Polícia

Após sessão de espancamento, engenheiro vai à delegacia impedir que mulher denuncie agressões

No entanto, ele foi preso em flagrante e responde por 4 crimes

Renan Nucci Publicado em 04/06/2021, às 15h38

Delegacia da Mulher fica na Casa da Mulher Brasileira, em Campo Grande
Delegacia da Mulher fica na Casa da Mulher Brasileira, em Campo Grande - Divulgação

Engenheiro eletricista de 28 anos foi preso em flagrante na manhã desta sexta-feira (04), em Campo Grande, enquanto tentava impedir a esposa de registrar boletim de ocorrência contra ele, por várias agressões ocorridas durante a madrugada. Ele seguiu a vítima até a recepção da Casa da Mulher Brasileira e tentou coagi-la, mas se deu mal e agora responde por quatro crimes, dentre os quais lesão corporal, ameaça, cárcere privado e injúria.

Conforme nota divulgada pela Deam (Delegacia de Atendimento à Mulher), motivado por ciúmes, o homem agrediu a companheira na madrugada. Como a casa estava trancada, a vítima fugiu pela janela, mas foi perseguida até a rua e arrastada novamente para o imóvel, sendo puxada pelos braços, cabelos e roupas. Lá, foi jogada de volta para dentro pela janela e atacada com ainda mais violência.

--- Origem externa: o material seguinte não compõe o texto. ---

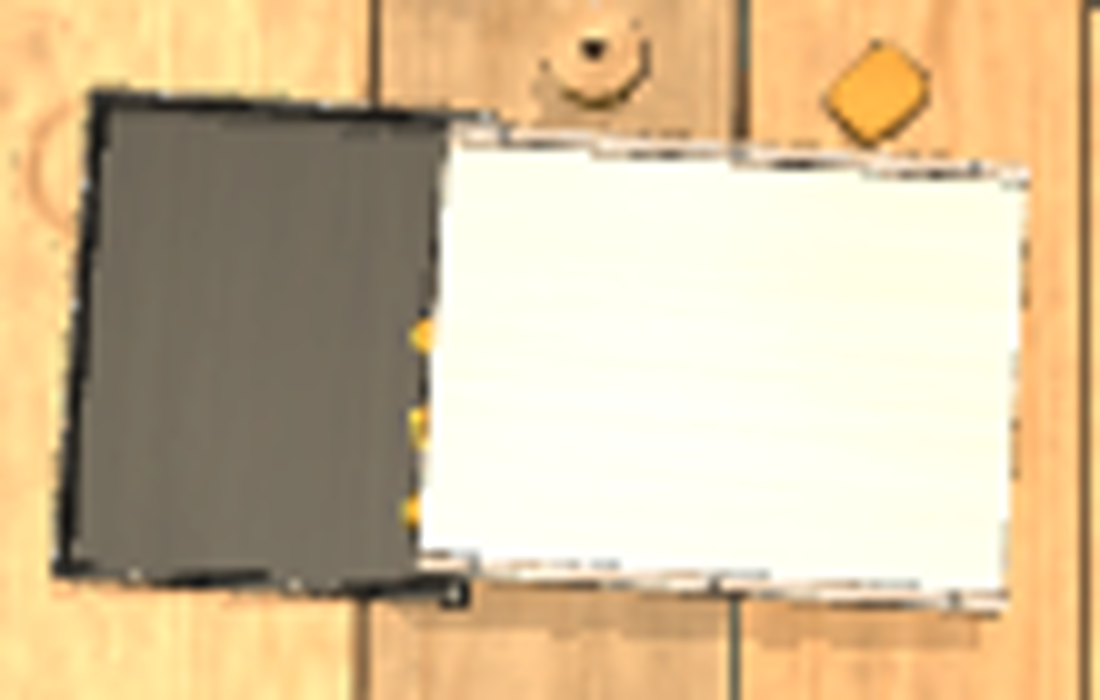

O autor a agrediu com socos e tapas no rosto e na cabeça, bem como bateu a cabeça dela contra a parede, provocando lesões. Como se não bastasse, ainda proferiu palavras de baixo calão e chegou a rasgar as vestes, deixando-a seminua. Após a sessão de espancamento, trancou a vítima no quarto e escondeu a chave.

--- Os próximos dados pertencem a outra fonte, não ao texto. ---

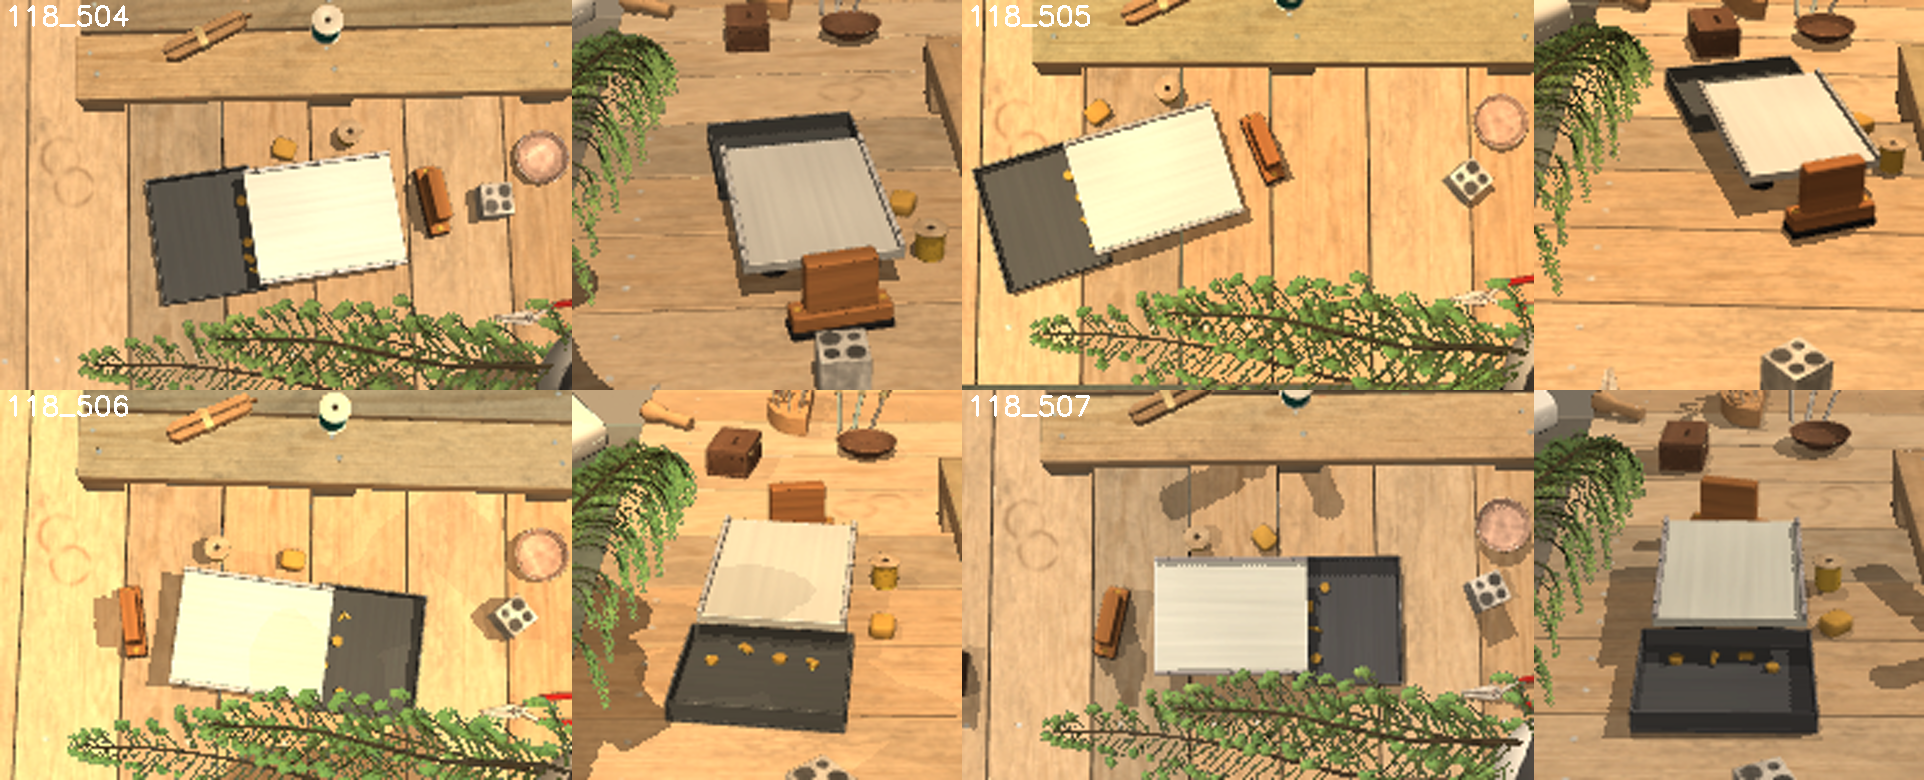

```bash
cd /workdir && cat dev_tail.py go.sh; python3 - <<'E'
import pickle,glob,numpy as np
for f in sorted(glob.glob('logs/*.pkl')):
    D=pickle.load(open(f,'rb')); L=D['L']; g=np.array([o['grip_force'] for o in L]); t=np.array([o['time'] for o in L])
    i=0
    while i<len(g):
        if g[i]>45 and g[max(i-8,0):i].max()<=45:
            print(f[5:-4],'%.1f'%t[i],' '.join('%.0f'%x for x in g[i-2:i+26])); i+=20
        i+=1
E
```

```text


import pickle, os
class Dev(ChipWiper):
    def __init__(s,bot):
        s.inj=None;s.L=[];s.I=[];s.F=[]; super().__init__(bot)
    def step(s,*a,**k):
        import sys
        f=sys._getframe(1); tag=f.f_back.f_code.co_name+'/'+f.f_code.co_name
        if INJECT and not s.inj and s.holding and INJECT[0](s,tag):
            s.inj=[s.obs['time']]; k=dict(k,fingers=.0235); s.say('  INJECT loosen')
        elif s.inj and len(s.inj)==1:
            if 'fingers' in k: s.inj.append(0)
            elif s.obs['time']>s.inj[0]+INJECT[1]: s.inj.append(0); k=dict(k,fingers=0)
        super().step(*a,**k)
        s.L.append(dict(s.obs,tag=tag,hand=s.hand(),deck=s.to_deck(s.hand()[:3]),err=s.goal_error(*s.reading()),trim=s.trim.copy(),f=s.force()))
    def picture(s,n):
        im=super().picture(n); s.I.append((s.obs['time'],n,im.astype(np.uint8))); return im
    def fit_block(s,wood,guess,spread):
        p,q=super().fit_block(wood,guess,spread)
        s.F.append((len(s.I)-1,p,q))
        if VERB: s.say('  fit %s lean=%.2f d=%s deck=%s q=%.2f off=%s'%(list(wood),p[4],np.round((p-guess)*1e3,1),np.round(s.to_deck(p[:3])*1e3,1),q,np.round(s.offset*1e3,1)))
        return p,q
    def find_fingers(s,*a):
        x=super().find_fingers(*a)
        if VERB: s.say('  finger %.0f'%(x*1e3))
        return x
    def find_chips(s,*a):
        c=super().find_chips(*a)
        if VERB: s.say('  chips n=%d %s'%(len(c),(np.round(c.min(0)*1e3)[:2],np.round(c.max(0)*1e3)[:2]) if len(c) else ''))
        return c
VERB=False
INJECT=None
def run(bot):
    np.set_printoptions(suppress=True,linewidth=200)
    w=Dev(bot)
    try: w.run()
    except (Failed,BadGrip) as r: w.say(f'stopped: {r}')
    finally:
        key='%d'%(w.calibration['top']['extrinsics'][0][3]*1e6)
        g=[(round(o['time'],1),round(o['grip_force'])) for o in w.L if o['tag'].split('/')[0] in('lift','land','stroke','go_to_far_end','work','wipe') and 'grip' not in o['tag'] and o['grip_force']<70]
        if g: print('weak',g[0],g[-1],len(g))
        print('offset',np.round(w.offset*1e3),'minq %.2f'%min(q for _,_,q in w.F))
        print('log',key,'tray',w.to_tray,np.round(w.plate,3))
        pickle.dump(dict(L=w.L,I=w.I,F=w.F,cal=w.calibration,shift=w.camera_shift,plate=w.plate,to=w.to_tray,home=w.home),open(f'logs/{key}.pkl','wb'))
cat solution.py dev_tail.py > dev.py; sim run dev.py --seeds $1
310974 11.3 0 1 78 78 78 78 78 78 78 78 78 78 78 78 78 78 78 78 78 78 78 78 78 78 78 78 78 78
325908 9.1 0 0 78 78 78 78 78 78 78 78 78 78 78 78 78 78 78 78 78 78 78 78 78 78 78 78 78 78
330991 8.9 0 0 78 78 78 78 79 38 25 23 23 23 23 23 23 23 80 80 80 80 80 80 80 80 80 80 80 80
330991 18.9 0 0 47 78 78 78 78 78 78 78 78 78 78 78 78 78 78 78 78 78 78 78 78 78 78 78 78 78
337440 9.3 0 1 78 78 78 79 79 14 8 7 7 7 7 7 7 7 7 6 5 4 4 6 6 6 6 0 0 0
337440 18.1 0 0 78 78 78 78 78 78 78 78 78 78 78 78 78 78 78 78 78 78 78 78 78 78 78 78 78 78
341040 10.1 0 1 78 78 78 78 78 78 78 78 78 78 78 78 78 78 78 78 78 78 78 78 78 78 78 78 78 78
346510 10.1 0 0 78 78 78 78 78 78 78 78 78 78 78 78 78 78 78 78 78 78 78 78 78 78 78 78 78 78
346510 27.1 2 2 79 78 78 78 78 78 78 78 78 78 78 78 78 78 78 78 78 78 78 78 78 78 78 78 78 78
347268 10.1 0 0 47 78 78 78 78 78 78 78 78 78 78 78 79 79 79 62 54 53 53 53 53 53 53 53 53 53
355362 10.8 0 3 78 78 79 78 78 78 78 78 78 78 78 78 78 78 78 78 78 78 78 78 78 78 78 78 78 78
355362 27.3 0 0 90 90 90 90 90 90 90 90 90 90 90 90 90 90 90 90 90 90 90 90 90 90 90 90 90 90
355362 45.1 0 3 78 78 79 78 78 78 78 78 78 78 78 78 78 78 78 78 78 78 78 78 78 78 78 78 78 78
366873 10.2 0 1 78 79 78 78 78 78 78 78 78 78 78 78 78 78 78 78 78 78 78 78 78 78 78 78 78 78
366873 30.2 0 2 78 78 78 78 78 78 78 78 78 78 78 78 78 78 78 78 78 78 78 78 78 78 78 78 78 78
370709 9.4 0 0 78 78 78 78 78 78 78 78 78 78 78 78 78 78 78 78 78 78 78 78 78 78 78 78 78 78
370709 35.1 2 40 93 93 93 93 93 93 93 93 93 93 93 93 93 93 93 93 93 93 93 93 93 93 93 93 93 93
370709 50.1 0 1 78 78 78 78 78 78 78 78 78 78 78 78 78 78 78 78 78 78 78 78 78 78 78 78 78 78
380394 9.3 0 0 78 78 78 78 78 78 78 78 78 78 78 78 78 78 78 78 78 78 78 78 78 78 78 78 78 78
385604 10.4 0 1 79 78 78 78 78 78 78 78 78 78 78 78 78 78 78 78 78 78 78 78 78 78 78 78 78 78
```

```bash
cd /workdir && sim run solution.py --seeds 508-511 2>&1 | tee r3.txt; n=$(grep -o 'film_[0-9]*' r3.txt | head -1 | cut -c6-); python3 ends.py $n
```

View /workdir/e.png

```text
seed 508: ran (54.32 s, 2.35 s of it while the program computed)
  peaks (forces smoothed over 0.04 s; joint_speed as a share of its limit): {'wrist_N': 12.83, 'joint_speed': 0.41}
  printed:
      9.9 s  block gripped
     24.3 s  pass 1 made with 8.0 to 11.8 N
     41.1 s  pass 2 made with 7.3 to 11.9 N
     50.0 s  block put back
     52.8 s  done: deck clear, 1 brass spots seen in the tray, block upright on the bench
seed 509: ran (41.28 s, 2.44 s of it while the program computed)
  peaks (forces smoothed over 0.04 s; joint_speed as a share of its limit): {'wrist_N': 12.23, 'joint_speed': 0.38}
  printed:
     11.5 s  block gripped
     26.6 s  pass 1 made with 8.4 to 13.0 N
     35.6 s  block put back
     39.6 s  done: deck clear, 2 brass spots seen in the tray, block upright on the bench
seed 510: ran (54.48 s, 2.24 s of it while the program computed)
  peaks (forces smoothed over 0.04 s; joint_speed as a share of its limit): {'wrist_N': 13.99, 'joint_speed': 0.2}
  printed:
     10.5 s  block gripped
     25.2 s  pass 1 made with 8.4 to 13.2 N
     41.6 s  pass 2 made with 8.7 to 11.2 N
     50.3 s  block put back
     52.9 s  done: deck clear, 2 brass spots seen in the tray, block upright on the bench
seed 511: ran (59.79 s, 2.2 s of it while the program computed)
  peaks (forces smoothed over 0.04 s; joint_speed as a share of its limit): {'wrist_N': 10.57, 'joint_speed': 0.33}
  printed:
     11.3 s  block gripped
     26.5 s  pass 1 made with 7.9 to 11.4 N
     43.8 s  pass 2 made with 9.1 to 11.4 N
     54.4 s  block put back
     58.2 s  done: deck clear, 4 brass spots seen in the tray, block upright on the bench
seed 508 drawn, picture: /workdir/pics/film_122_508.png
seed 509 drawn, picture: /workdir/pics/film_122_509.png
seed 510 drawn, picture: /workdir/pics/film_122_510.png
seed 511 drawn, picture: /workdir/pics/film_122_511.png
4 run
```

De manhã, quando ele saiu para trabalhar, a mulher conseguiu pedir ajuda a familiares e foi encaminhada à Deam. No entanto, o homem rastreou a localização dela pelo GPS do celular e foi até à Casa da Mulher Brasileira, na tentativa de convencê-la a desistir de denunciá-lo. 

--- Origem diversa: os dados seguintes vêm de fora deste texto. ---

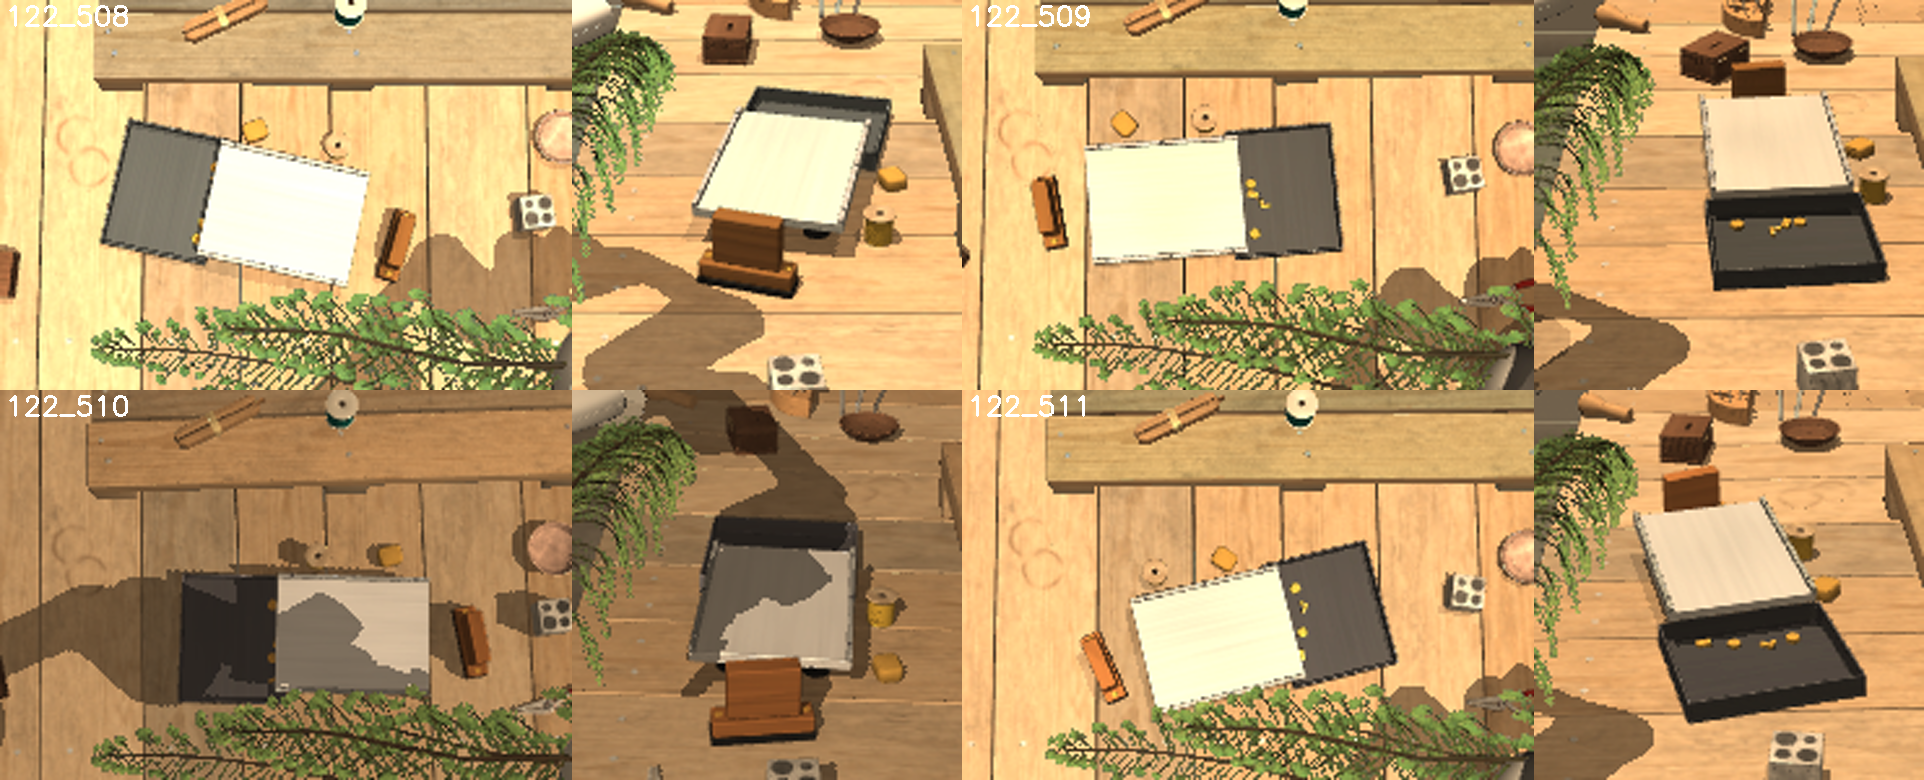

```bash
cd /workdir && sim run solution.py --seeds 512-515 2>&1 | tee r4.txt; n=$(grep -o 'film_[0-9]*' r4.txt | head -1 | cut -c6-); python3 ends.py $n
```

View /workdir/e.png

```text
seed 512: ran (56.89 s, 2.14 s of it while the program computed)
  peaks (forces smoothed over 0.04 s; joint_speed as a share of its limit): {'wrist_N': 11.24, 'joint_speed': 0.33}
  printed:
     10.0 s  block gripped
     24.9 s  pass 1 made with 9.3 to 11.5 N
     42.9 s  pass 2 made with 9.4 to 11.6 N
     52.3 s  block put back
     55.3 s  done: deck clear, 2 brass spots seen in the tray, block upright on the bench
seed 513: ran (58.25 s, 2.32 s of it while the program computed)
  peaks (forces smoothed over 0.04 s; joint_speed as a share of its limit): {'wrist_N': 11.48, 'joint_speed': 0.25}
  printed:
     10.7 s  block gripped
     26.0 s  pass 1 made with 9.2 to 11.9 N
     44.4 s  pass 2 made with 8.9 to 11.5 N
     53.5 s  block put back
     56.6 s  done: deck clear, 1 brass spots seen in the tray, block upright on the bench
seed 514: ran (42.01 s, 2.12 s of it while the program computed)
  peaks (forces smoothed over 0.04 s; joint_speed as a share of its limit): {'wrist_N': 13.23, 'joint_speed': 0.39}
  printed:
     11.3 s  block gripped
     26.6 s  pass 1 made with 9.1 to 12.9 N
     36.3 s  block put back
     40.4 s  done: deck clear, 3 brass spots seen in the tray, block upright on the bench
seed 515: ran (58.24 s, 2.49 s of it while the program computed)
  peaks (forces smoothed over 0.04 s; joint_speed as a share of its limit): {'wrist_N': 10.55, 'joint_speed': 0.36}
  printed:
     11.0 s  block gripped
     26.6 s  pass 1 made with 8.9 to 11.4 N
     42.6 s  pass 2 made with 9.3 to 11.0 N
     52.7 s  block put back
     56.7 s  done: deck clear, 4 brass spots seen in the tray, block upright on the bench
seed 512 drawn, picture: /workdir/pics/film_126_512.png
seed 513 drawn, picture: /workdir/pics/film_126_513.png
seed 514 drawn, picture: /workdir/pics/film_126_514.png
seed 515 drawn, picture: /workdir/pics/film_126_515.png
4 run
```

A família ficou assustada, tendo em vista que o homem já havia ameaçado matar a mãe e a irmã dela. Diante dos fatos, ele foi autuado em flagrante pela Polícia Civil. “Em interrogatório,  confirmou a situação de ciúmes, bem como teria desferido um tapa no rosto da vítima, negando as demais agressões. Sobre monitorar a vítima pelo GPS alegou que era um sistema de segurança que ambos usavam e um podia monitorar o outro, mas a  vítima relatou possessividade  e intenso controle de sua pessoa e ações por parte do marido”, disse a polícia em nota.